This immediately called into question the U.S. decision in October 1993 not to accept new members into NATO but rather to establish a Partnership for Peace (PfP), which Yeltsin believed would be a substitute for alliance expansion. Following the Russian elections, Clinton himself toured Central and Eastern Europe in early 1994. The leaders of the so-called Visegrad Group—Poland, Hungary, Czech Republic—pressed him hard with the logic of history. For the 120 million people unfortunate enough to live between Germany and Russia, only one organization had successfully kept both problems at bay, namely, NATO. Clinton was convinced. If Russia was taking a turn for the worse, then NATO, in lieu of any other solution, had to stake its defensive line further to the east before it was too late.

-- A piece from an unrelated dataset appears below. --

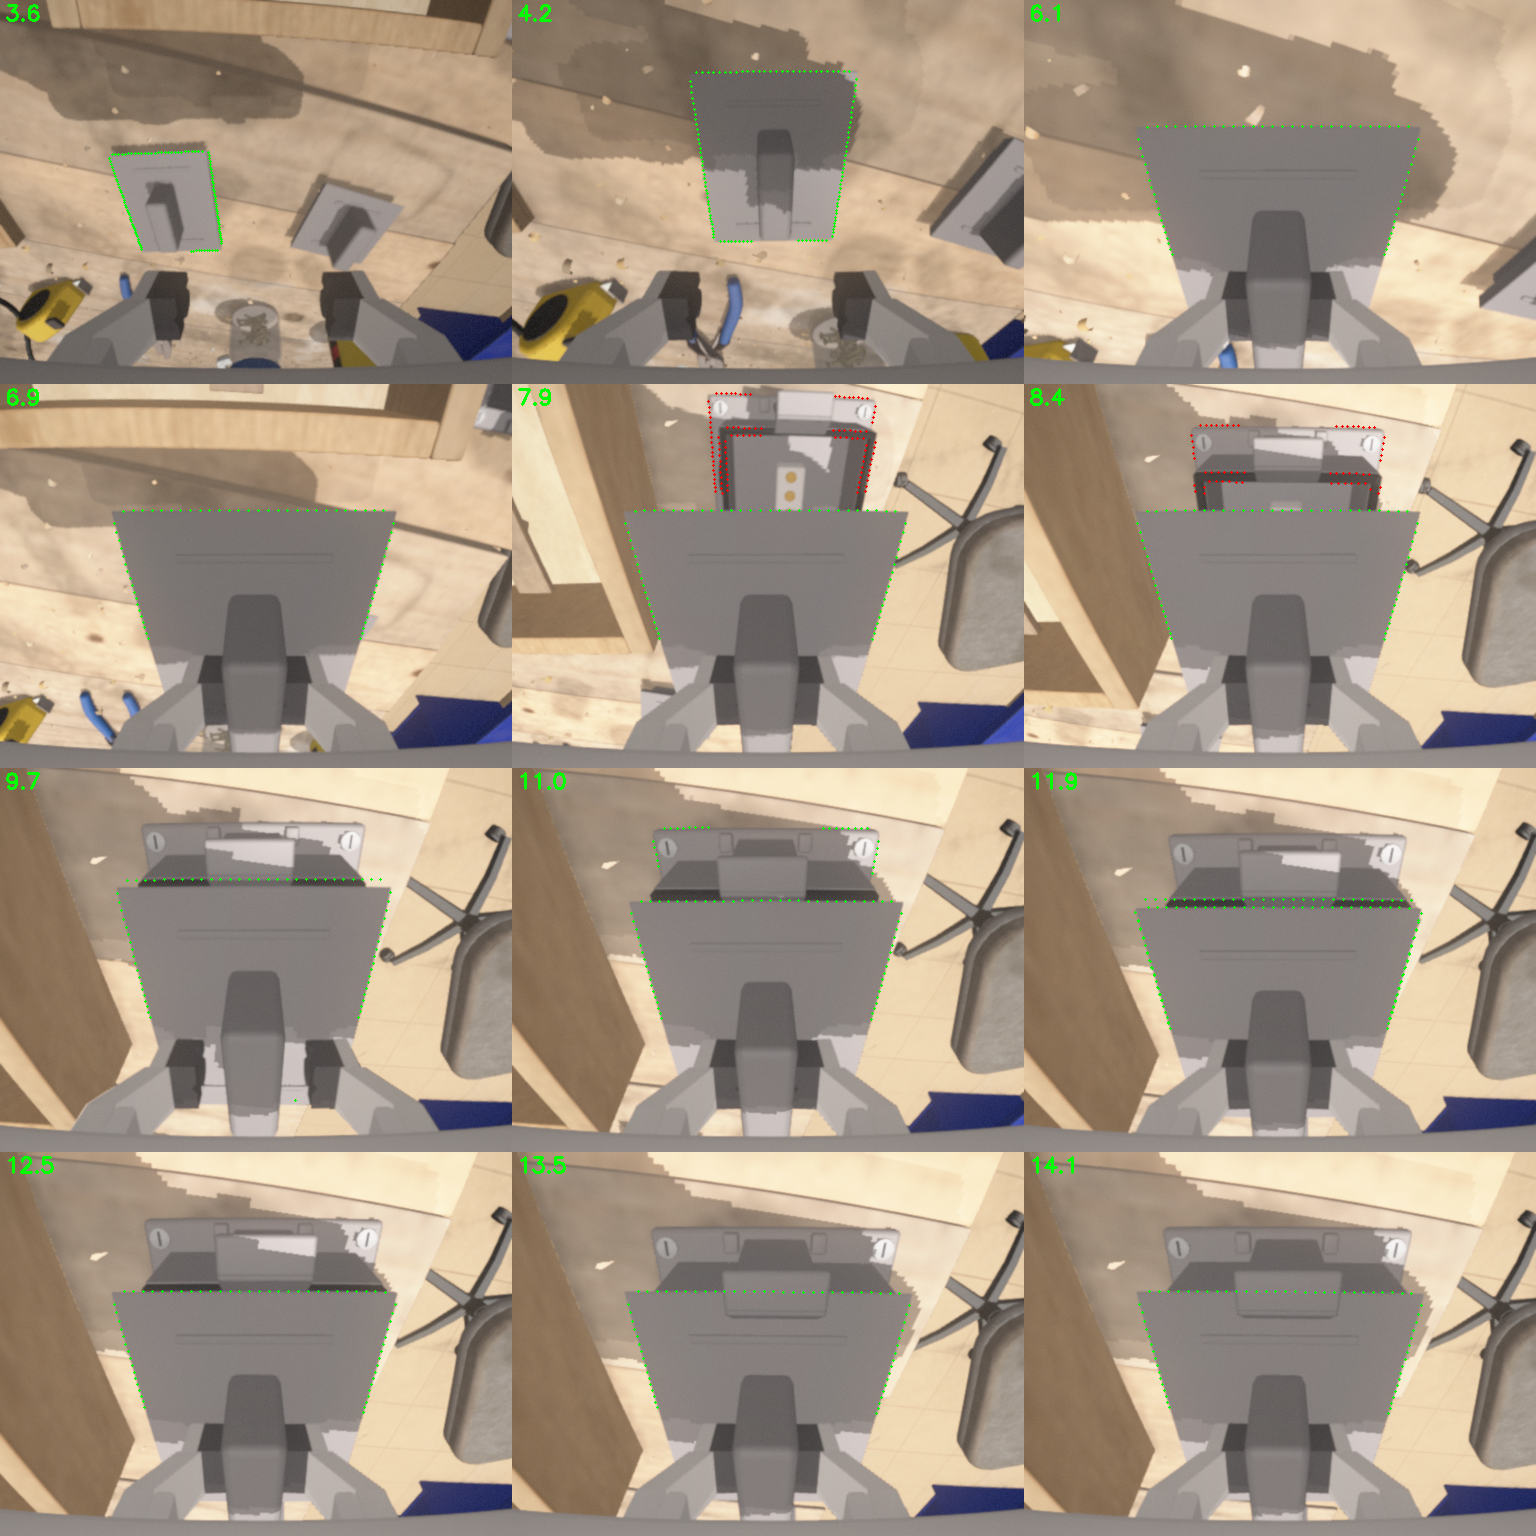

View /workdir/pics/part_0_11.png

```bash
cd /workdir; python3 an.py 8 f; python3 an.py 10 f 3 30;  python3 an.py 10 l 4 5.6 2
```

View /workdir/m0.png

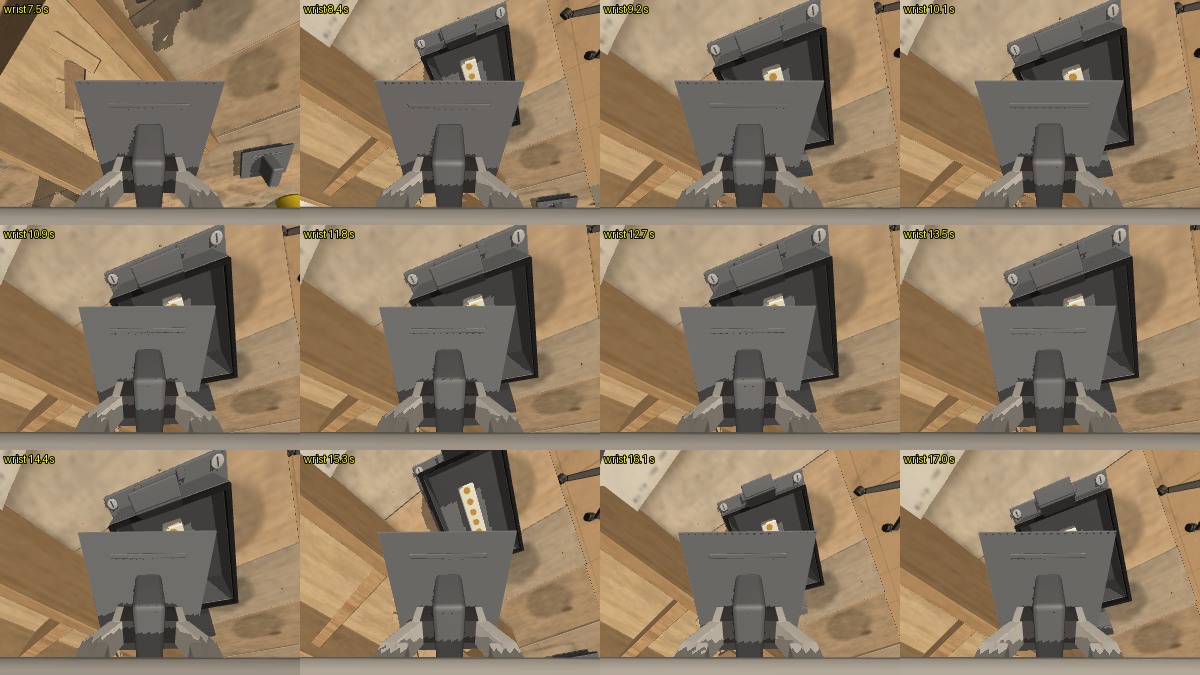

How far east? Over the next decade, it turned out to cover not only the Visegrad Group but also the Baltic states that hosted large Russian populations, and in Lithuania, even a major Russian naval base. NATO would set up a liaison organization with Russia in 2002, intended to assuage the pain. But it did not help.

There was a further offense in the Balkans. Yugoslavia, a shared client of the Soviets and the Americans during the Cold War, fell victim to its competing nationalisms shortly thereafter. The Russians took the Serbian side in the horrific war that followed. But the Serbs lost and Yeltsin seemed unable to influence the United States and its European allies as they belatedly tackled the Bosnia and Kosovo crises. In a sudden operation that might have turned tragic, the Russians seized Pristina Airport and its hangars of advanced jets ahead of NATO in the final act of the 1999 Kosovo War, the first ever waged by the Western Alliance. Moscow then stood strongly against any change in the province’s status on the grounds of national sovereignty.

Putin’s Russia
When Yeltsin resigned on the eve of the millennium, he left a country weakened, impoverished and demoralized. Many Russians believed that the West had sold them a bad bill of goods: chaos disguised as democracy and an even crueler corruption called capitalism. As for NATO and the Americans, they had no business after the Soviet threat evaporated. Why was the alliance expanding into Russia’s sphere of influence? The myth sprang up that German unification had been predicated on NATO’s not moving east.

These views found fresh expression under Russia’s new leader, the previously unknown Vladimir Putin. Putin had been a KGB agent at the frontiers of Soviet Europe, the neo-Stalinist East German regime. Possessed of a law degree, he served subsequently as a close assistant to the late Mayor Anatoly Sobchak of St. Petersburg, a leading democrat of the Gorbachev and early Yeltsin period. By Putin’s own account, his administrative talents took him from municipal to national affairs. After heading the reorganized security services (the FSB), he became a key assistant to Yeltsin himself.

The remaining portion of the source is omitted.